Deacon Thibodeaux marched the boys into the Sunday School building. Heavy gray clouds hung outside, bent low as though the entire world struggled to hold back tears. None of the boys said a word; the entire assembly was eerily quiet. The men that presided over them talked only in whispered Cajun French.

They stood for what seemed like an hour and Jeremy wondered if they were actually going to attend the Mass at all or if they were going to keep them in here. Finally, the deacon said, “Boys, listen up.” The silence continued, but their eyes shifted to him. “We're going to enter in two columns. Arrange yourselves by height. Shortest first, tallest last. The pews at the front have been reserved; you go up to the coffin.” He swallowed. “You bow, then if you're on the left, you go left to your seat. If you're on the right, you go right. Y'all got that?”

The boys nodded.

“When the Mass is over, file out of the pews and walk straight back to the front foyer of the church. We'll have a van there to take you to the graveyard.” He coughed, choking on the word. “When we get there, we'll tell you what to do, okay? After that service, we'll get back in the van and come back here. Everyone stay close together, and no one leave with anyone else. Y'all understand?”

No one responded.


Mais
, I swear. Any of y'all have ears? I said, do you understand?”

Mumbles of “Yes, sir” and nods rippled through the white robed boys.

“Okay, arrange yourselves by height; come on. We don't have all day now,
mais
yeah.”

They rearranged their lines. Deacon Thibodeaux led them out of the building, beneath the ashen sky to the church. It seemed even more filled with people than it had been earlier, if that were possible. The bishop stood with his tall hat and shepherd's crook in the foyer. Father Boylston stood, holding an incense burner that assailed Jeremy's nose with its bitter spices of myrrh and frankincense. The bishop made a motion and the music began. The column of acolytes began shuffling toward the altar. Jeremy followed the line out, the fingernails on his left hand biting into the back of his right.

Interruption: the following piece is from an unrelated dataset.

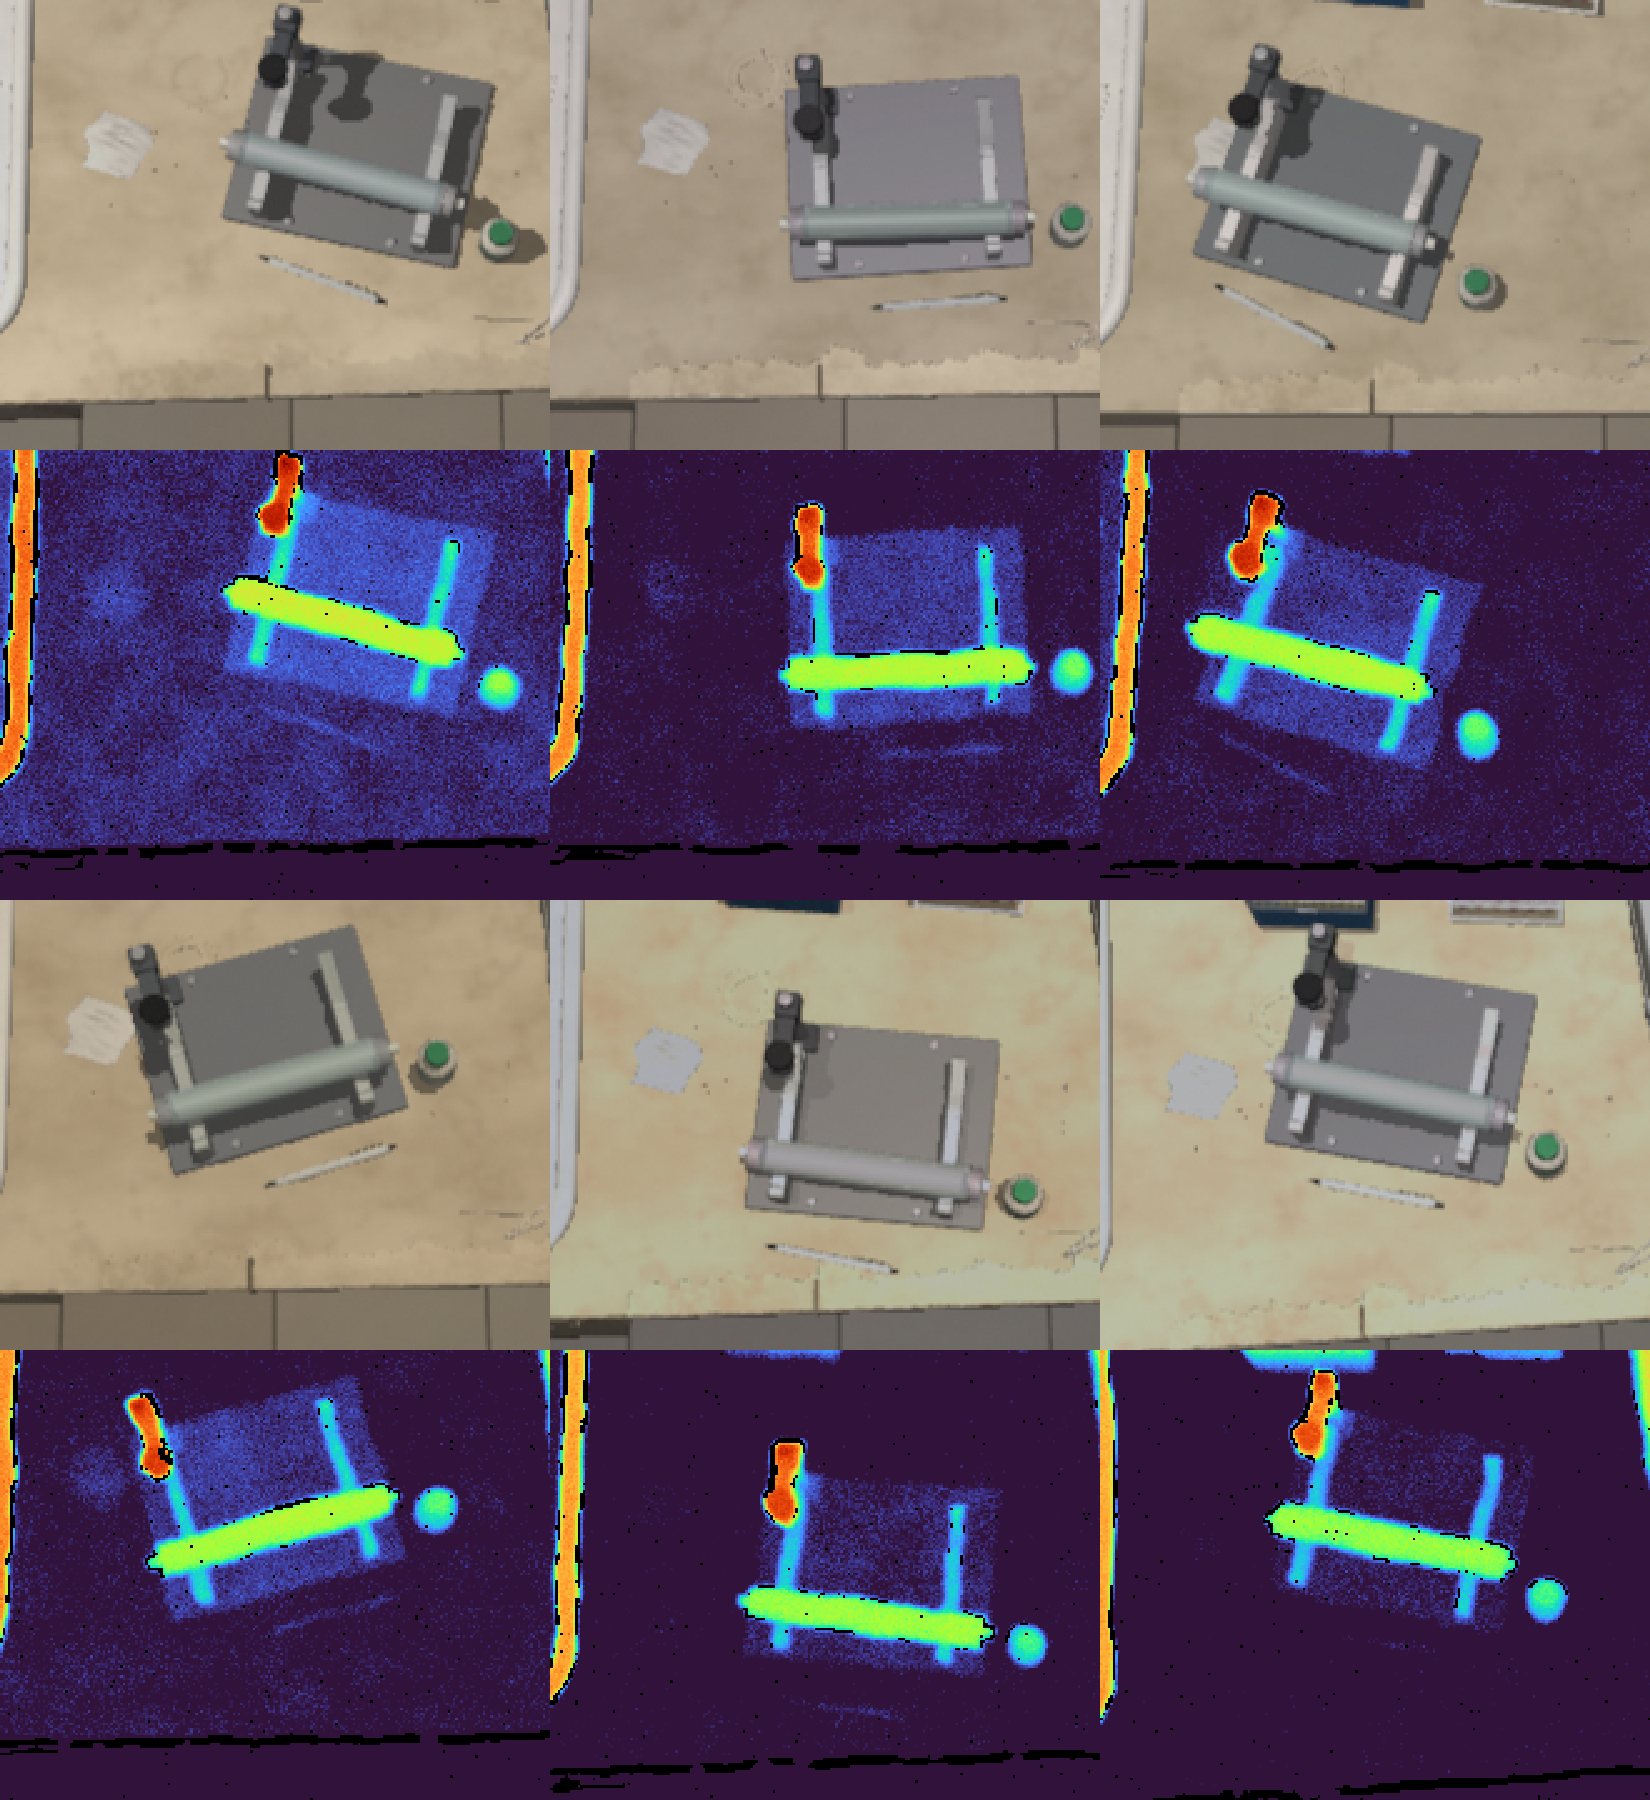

The altar had never seemed so far away. With every step, Jeremy wanted to bolt for the doors. If he didn't see Father Pat, maybe it wouldn't be real. His shuffle slowed to a crawl as he neared the casket. Jeremy's heart fractured anew with each remaining inch as he neared it. Father Pat lay in the black coffin, hands peacefully clasped around a cross on his chest. His wispy white hair was neatly combed as it had always been. He wore the black suit and collar. He looked asleep. It had to be a mistake. It had to be. Jeremy fought the urge to grab the coffin and shake it, to wake him. Instead, he bowed and walked to his seat on the front pew.

The bishop came last with his attendant priests and a nun to anoint the coffin with incense. Before she even spoke, Jeremy knew that the nun was Father Pat's sister. Her old hands shook; her tears fell from the same Irish blue eyes. The bishop helped her up the altar steps. Tears streamed down Jeremy's face, but he tried not to make a sound.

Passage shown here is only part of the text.